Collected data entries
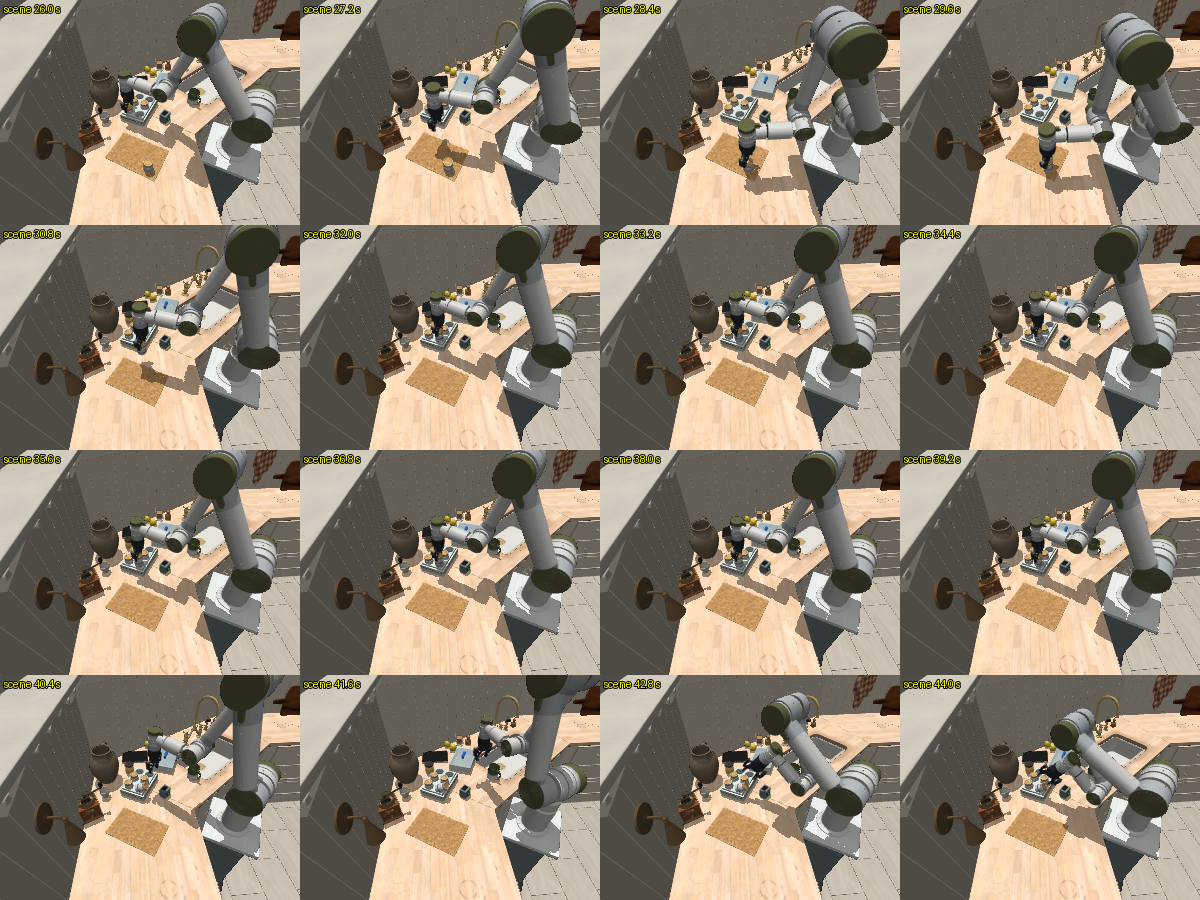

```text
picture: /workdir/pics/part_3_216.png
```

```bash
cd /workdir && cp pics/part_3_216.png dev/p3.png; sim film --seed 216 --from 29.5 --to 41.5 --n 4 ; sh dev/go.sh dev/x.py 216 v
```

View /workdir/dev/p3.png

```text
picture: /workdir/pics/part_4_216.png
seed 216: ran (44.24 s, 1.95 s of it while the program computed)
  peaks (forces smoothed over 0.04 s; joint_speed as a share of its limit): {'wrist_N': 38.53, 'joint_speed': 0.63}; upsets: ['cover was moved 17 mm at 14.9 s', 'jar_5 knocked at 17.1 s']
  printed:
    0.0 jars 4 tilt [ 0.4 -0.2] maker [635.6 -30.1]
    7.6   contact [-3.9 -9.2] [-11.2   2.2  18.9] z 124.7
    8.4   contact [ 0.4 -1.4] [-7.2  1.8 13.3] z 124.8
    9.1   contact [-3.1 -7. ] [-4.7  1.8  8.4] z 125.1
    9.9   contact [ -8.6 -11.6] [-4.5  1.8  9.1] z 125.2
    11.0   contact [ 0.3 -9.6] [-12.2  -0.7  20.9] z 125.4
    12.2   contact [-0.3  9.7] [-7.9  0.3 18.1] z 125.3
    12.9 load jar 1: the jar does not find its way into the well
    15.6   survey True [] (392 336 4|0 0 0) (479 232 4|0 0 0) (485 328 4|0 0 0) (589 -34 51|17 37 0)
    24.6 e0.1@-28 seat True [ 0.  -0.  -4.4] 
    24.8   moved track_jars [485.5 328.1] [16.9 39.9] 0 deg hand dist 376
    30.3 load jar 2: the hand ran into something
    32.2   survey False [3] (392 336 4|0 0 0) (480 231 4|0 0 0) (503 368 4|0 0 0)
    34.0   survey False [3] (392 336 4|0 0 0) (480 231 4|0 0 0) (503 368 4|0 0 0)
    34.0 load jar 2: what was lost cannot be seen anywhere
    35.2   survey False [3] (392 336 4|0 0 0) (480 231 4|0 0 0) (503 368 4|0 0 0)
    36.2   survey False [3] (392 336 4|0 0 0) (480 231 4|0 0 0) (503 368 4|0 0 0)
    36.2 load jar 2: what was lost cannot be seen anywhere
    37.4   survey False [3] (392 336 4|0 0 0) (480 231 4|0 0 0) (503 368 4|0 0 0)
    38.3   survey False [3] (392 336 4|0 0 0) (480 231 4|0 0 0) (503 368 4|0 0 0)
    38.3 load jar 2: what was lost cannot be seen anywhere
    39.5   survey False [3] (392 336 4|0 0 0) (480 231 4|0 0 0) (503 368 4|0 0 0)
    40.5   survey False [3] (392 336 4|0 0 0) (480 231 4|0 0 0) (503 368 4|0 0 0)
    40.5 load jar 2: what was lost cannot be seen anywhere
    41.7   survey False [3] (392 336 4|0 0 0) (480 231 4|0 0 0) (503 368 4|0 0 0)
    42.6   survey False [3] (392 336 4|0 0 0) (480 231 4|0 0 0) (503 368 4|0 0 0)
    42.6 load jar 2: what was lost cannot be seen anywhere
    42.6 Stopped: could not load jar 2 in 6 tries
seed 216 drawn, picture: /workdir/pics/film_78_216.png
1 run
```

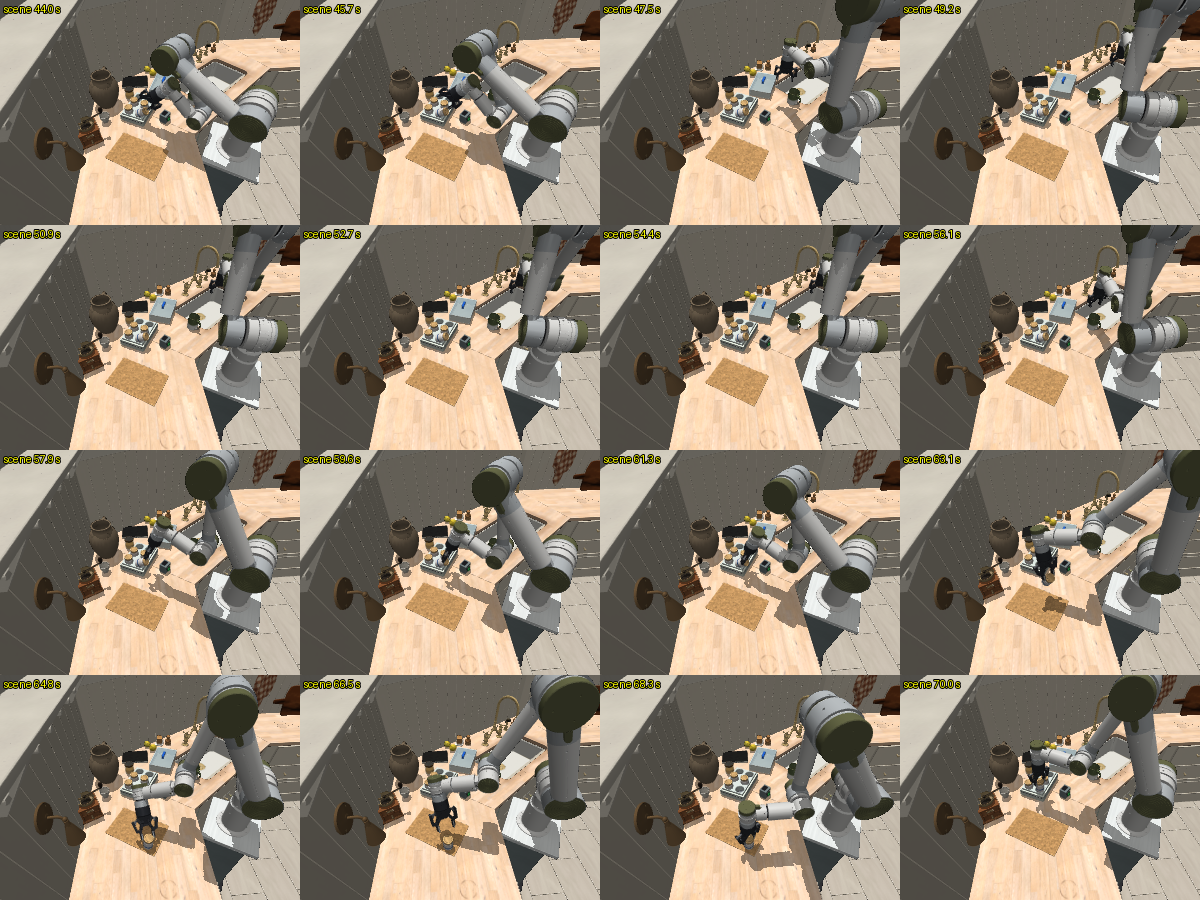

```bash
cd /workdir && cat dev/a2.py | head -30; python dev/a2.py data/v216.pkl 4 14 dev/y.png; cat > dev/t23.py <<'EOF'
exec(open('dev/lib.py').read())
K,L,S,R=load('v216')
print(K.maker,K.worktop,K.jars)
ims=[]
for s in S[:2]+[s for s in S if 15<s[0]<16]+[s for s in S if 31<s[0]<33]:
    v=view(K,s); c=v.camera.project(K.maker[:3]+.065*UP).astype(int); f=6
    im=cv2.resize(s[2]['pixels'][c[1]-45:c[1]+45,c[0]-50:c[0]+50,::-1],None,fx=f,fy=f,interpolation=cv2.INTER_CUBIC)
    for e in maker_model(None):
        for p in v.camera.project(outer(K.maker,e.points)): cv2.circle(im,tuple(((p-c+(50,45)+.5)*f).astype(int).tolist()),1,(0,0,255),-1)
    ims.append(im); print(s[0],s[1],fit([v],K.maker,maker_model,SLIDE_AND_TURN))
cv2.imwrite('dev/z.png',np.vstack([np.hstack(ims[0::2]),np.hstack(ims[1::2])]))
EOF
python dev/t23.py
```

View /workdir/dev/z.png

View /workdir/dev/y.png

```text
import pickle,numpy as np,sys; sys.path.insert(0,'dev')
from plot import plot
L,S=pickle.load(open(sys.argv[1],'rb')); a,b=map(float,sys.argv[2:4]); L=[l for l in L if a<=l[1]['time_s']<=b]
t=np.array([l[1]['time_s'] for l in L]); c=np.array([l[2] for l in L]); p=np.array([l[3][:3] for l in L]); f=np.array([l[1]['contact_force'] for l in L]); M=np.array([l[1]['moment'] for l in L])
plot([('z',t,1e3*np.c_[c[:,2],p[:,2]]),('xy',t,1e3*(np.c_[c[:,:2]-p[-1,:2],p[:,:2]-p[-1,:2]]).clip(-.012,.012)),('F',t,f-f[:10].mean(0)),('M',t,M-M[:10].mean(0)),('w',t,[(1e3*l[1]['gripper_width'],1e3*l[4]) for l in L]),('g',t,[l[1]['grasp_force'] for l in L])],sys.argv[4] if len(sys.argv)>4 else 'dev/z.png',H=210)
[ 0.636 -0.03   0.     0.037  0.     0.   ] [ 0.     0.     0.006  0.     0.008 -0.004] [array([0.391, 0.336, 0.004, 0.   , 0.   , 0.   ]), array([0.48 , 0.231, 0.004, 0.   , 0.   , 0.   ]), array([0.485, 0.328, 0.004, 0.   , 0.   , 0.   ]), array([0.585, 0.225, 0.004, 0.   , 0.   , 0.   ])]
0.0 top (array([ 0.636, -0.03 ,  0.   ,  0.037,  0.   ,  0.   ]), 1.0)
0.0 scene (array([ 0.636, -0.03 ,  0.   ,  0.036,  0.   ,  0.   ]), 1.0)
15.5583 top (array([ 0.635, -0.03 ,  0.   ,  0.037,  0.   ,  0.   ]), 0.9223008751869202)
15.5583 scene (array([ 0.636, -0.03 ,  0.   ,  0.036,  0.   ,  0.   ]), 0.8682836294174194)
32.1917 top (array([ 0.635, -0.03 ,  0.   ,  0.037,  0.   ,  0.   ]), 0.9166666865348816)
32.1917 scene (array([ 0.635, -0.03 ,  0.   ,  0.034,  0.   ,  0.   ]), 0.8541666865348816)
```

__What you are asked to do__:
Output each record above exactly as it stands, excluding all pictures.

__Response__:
```text
picture: /workdir/pics/part_3_216.png
```

```bash
cd /workdir && cp pics/part_3_216.png dev/p3.png; sim film --seed 216 --from 29.5 --to 41.5 --n 4 ; sh dev/go.sh dev/x.py 216 v
```

View /workdir/dev/p3.png

```text
picture: /workdir/pics/part_4_216.png
seed 216: ran (44.24 s, 1.95 s of it while the program computed)
  peaks (forces smoothed over 0.04 s; joint_speed as a share of its limit): {'wrist_N': 38.53, 'joint_speed': 0.63}; upsets: ['cover was moved 17 mm at 14.9 s', 'jar_5 knocked at 17.1 s']
  printed:
    0.0 jars 4 tilt [ 0.4 -0.2] maker [635.6 -30.1]
    7.6   contact [-3.9 -9.2] [-11.2   2.2  18.9] z 124.7
    8.4   contact [ 0.4 -1.4] [-7.2  1.8 13.3] z 124.8
    9.1   contact [-3.1 -7. ] [-4.7  1.8  8.4] z 125.1
    9.9   contact [ -8.6 -11.6] [-4.5  1.8  9.1] z 125.2
    11.0   contact [ 0.3 -9.6] [-12.2  -0.7  20.9] z 125.4
    12.2   contact [-0.3  9.7] [-7.9  0.3 18.1] z 125.3
    12.9 load jar 1: the jar does not find its way into the well
    15.6   survey True [] (392 336 4|0 0 0) (479 232 4|0 0 0) (485 328 4|0 0 0) (589 -34 51|17 37 0)
    24.6 e0.1@-28 seat True [ 0.  -0.  -4.4] 
    24.8   moved track_jars [485.5 328.1] [16.9 39.9] 0 deg hand dist 376
    30.3 load jar 2: the hand ran into something
    32.2   survey False [3] (392 336 4|0 0 0) (480 231 4|0 0 0) (503 368 4|0 0 0)
    34.0   survey False [3] (392 336 4|0 0 0) (480 231 4|0 0 0) (503 368 4|0 0 0)
    34.0 load jar 2: what was lost cannot be seen anywhere
    35.2   survey False [3] (392 336 4|0 0 0) (480 231 4|0 0 0) (503 368 4|0 0 0)
    36.2   survey False [3] (392 336 4|0 0 0) (480 231 4|0 0 0) (503 368 4|0 0 0)
    36.2 load jar 2: what was lost cannot be seen anywhere
    37.4   survey False [3] (392 336 4|0 0 0) (480 231 4|0 0 0) (503 368 4|0 0 0)
    38.3   survey False [3] (392 336 4|0 0 0) (480 231 4|0 0 0) (503 368 4|0 0 0)
    38.3 load jar 2: what was lost cannot be seen anywhere
    39.5   survey False [3] (392 336 4|0 0 0) (480 231 4|0 0 0) (503 368 4|0 0 0)
    40.5   survey False [3] (392 336 4|0 0 0) (480 231 4|0 0 0) (503 368 4|0 0 0)
    40.5 load jar 2: what was lost cannot be seen anywhere
    41.7   survey False [3] (392 336 4|0 0 0) (480 231 4|0 0 0) (503 368 4|0 0 0)
    42.6   survey False [3] (392 336 4|0 0 0) (480 231 4|0 0 0) (503 368 4|0 0 0)
    42.6 load jar 2: what was lost cannot be seen anywhere
    42.6 Stopped: could not load jar 2 in 6 tries
seed 216 drawn, picture: /workdir/pics/film_78_216.png
1 run
```


```bash
cd /workdir && cat dev/a2.py | head -30; python dev/a2.py data/v216.pkl 4 14 dev/y.png; cat > dev/t23.py <<'EOF'
exec(open('dev/lib.py').read())
K,L,S,R=load('v216')
print(K.maker,K.worktop,K.jars)
ims=[]
for s in S[:2]+[s for s in S if 15<s[0]<16]+[s for s in S if 31<s[0]<33]:
    v=view(K,s); c=v.camera.project(K.maker[:3]+.065*UP).astype(int); f=6
    im=cv2.resize(s[2]['pixels'][c[1]-45:c[1]+45,c[0]-50:c[0]+50,::-1],None,fx=f,fy=f,interpolation=cv2.INTER_CUBIC)
    for e in maker_model(None):
        for p in v.camera.project(outer(K.maker,e.points)): cv2.circle(im,tuple(((p-c+(50,45)+.5)*f).astype(int).tolist()),1,(0,0,255),-1)
    ims.append(im); print(s[0],s[1],fit([v],K.maker,maker_model,SLIDE_AND_TURN))
cv2.imwrite('dev/z.png',np.vstack([np.hstack(ims[0::2]),np.hstack(ims[1::2])]))
EOF
python dev/t23.py
```

View /workdir/dev/z.png

View /workdir/dev/y.png

```text
import pickle,numpy as np,sys; sys.path.insert(0,'dev')
from plot import plot
L,S=pickle.load(open(sys.argv[1],'rb')); a,b=map(float,sys.argv[2:4]); L=[l for l in L if a<=l[1]['time_s']<=b]
t=np.array([l[1]['time_s'] for l in L]); c=np.array([l[2] for l in L]); p=np.array([l[3][:3] for l in L]); f=np.array([l[1]['contact_force'] for l in L]); M=np.array([l[1]['moment'] for l in L])
plot([('z',t,1e3*np.c_[c[:,2],p[:,2]]),('xy',t,1e3*(np.c_[c[:,:2]-p[-1,:2],p[:,:2]-p[-1,:2]]).clip(-.012,.012)),('F',t,f-f[:10].mean(0)),('M',t,M-M[:10].mean(0)),('w',t,[(1e3*l[1]['gripper_width'],1e3*l[4]) for l in L]),('g',t,[l[1]['grasp_force'] for l in L])],sys.argv[4] if len(sys.argv)>4 else 'dev/z.png',H=210)
[ 0.636 -0.03   0.     0.037  0.     0.   ] [ 0.     0.     0.006  0.     0.008 -0.004] [array([0.391, 0.336, 0.004, 0.   , 0.   , 0.   ]), array([0.48 , 0.231, 0.004, 0.   , 0.   , 0.   ]), array([0.485, 0.328, 0.004, 0.   , 0.   , 0.   ]), array([0.585, 0.225, 0.004, 0.   , 0.   , 0.   ])]
0.0 top (array([ 0.636, -0.03 ,  0.   ,  0.037,  0.   ,  0.   ]), 1.0)
0.0 scene (array([ 0.636, -0.03 ,  0.   ,  0.036,  0.   ,  0.   ]), 1.0)
15.5583 top (array([ 0.635, -0.03 ,  0.   ,  0.037,  0.   ,  0.   ]), 0.9223008751869202)
15.5583 scene (array([ 0.636, -0.03 ,  0.   ,  0.036,  0.   ,  0.   ]), 0.8682836294174194)
32.1917 top (array([ 0.635, -0.03 ,  0.   ,  0.037,  0.   ,  0.   ]), 0.9166666865348816)
32.1917 scene (array([ 0.635, -0.03 ,  0.   ,  0.034,  0.   ,  0.   ]), 0.8541666865348816)
```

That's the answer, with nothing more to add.